Hanna Boys Center to continue operating

State officials have suspended license revocation proceedings against Hanna Boys Center. The Catholic residential treatment center in the Sonoma Valley was put on three years of probation, with a host of conditions.|

State licensing officials have granted a reprieve to Hanna Boys Center and will allow the 73-year-old Sonoma Valley treatment facility to continue operating during a three-year probationary agreement negotiated over the past three months and finalized earlier this week.

Wednesday’s announcement marks the suspension of license revocation proceedings begun last December, when the California Department of Social Services’ Community Care Licensing Division made public its intention to yank the institution’s license over sex abuse scandals that came to light earlier last year.

The new agreement lists dozens of facility improvements, increased oversight and training requirements to enhance personal safety and security for the 100 or so at-risk boys enrolled at the residential center.

Revocation of its license has been stayed, and it will have the right to apply for full restoration of its license, absent unanticipated problems during the coming three-year probationary period.

“We’re pleased to reach an agreement with Licensing over this issue,” Hanna CEO Brian Farragher said in a news release Wednesday. “I know both organizations share an appreciation of the vital role Hanna has played and continues to play in the lives of the boys and families we serve.”

The Catholic boys center, in operation since 1945, has educated and helped thousands of boys overcome childhood adversity since its inception, including seven alleged to have been the victims of sexual abuse, according to the California Department of Social Services.

The suspected molester, 14-year employee and one-time clinical director Kevin Scott Thorpe, 40, was arrested last June and is in jail awaiting prosecution on 36 criminal counts involving four center clients allegedly abused over a 10-year period.

Three additional victims referenced in state licensing papers have not been included in the criminal case.
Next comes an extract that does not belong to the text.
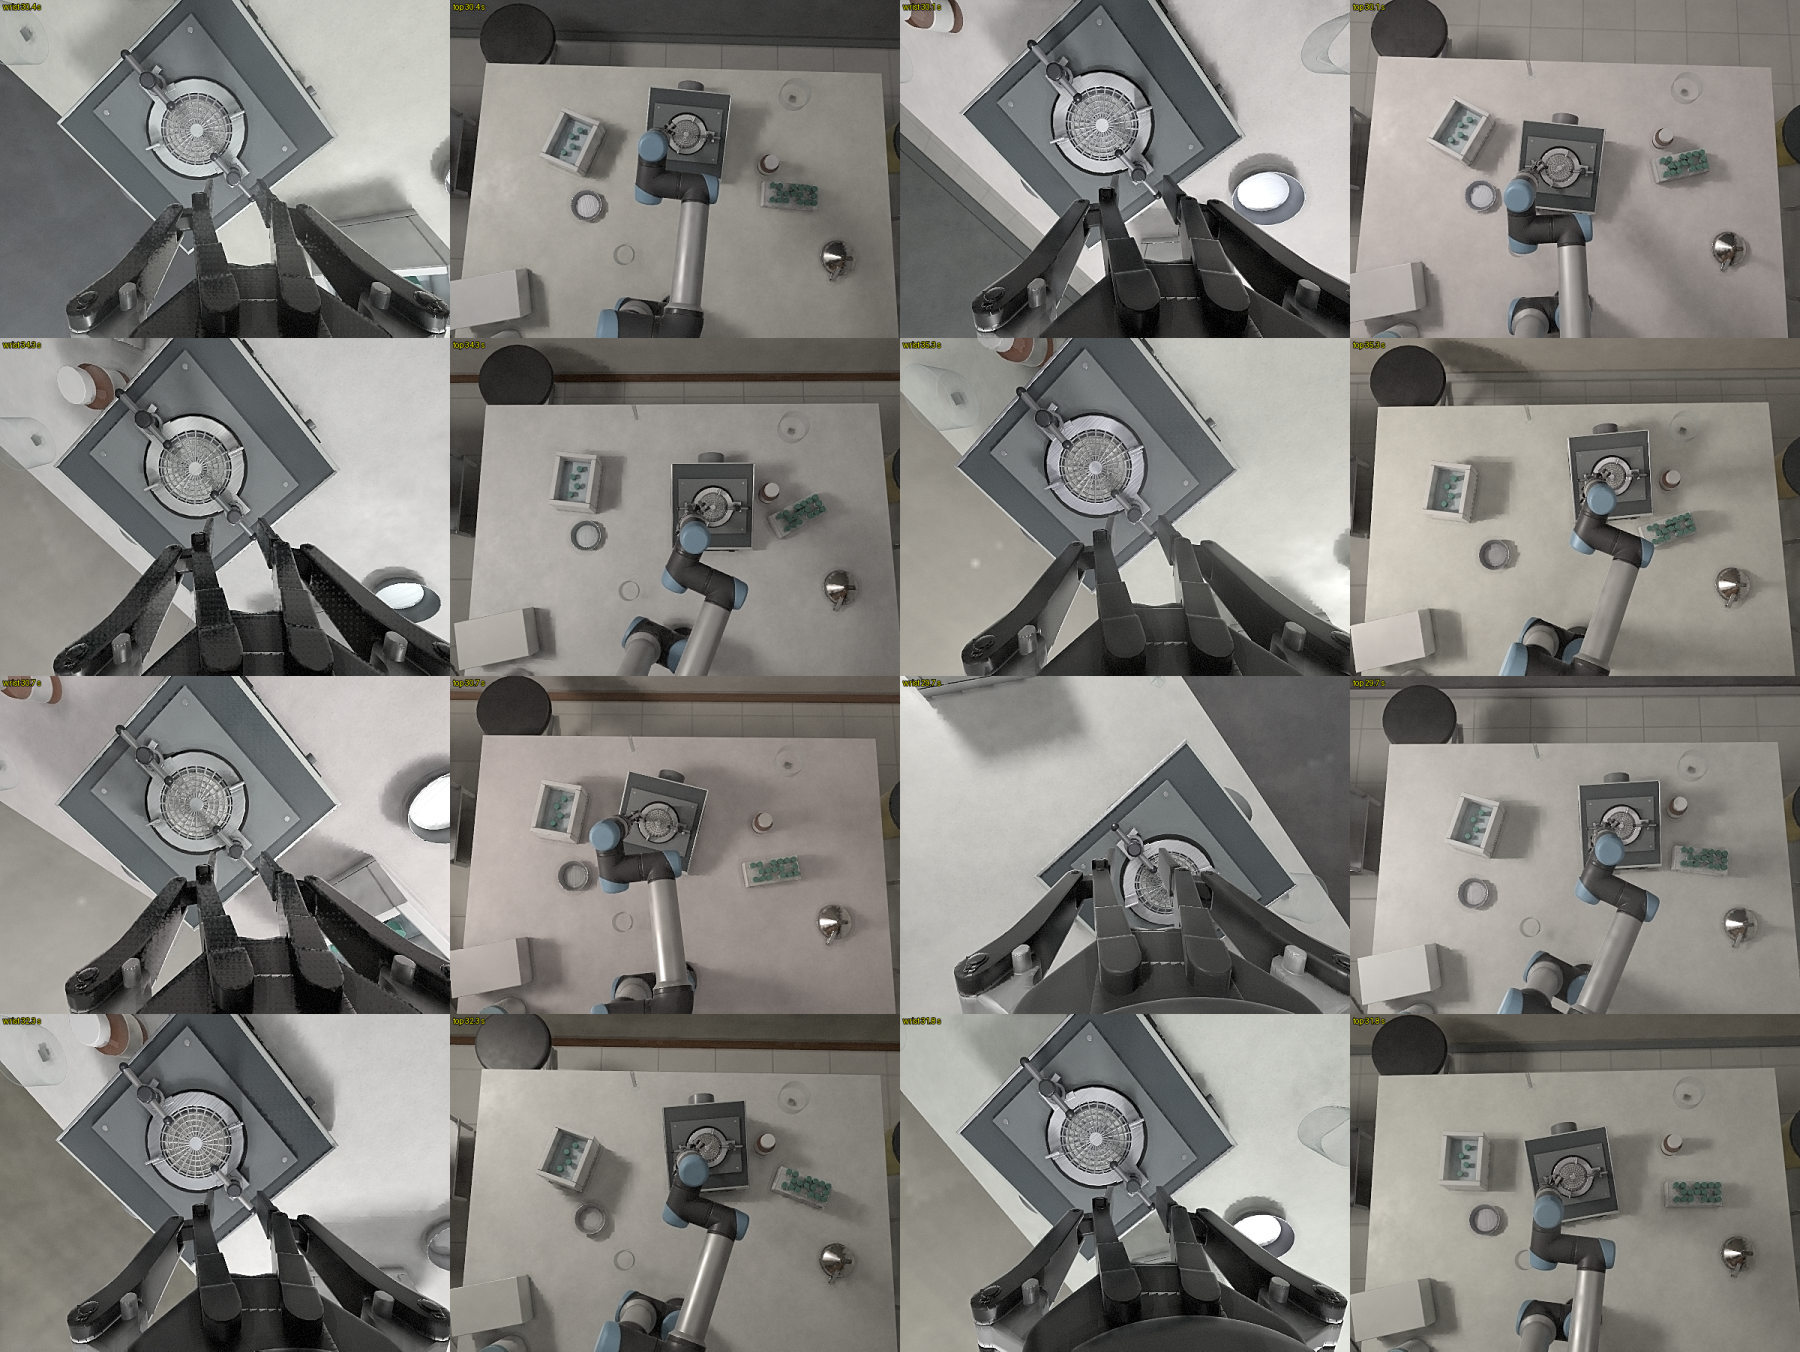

Thorpe, who is accused of regularly molesting boys on campus and during solo outings, has pleaded not guilty. He is scheduled for a preliminary hearing in Sonoma County Superior Court beginning May 3 to determine if there is sufficient evidence to try him in the case.

But under the agreement with the state, his former employer has admitted the allegations against Thorpe are sufficient to justify a disciplinary case against the facility, though the admissions specifically don’t extend to criminal court.

Two of the four who say they were abused have filed civil lawsuits against Thorpe and Hanna. None have been identified publicly because of the nature of the crimes.

In a separate case, regulators allege the center did not take steps to prevent an inappropriate sexual relationship between a 22-year-old female staffer, Angelica Malinski, and a 17-year-old boy on campus.

Chief Development Officer Chris Jones said the nonprofit agency began analyzing protocols improving supervision and taking corrective measures since last spring in an effort to ensure its clients were safe from potential predatory behavior, beginning well before legal action put its license at risk.

“We’re minimizing the opportunity for any kind of safety breach to occur - for them to be in any kind of compromising situation, whether it’s with staff or if it’s with anyone else,” Jones said.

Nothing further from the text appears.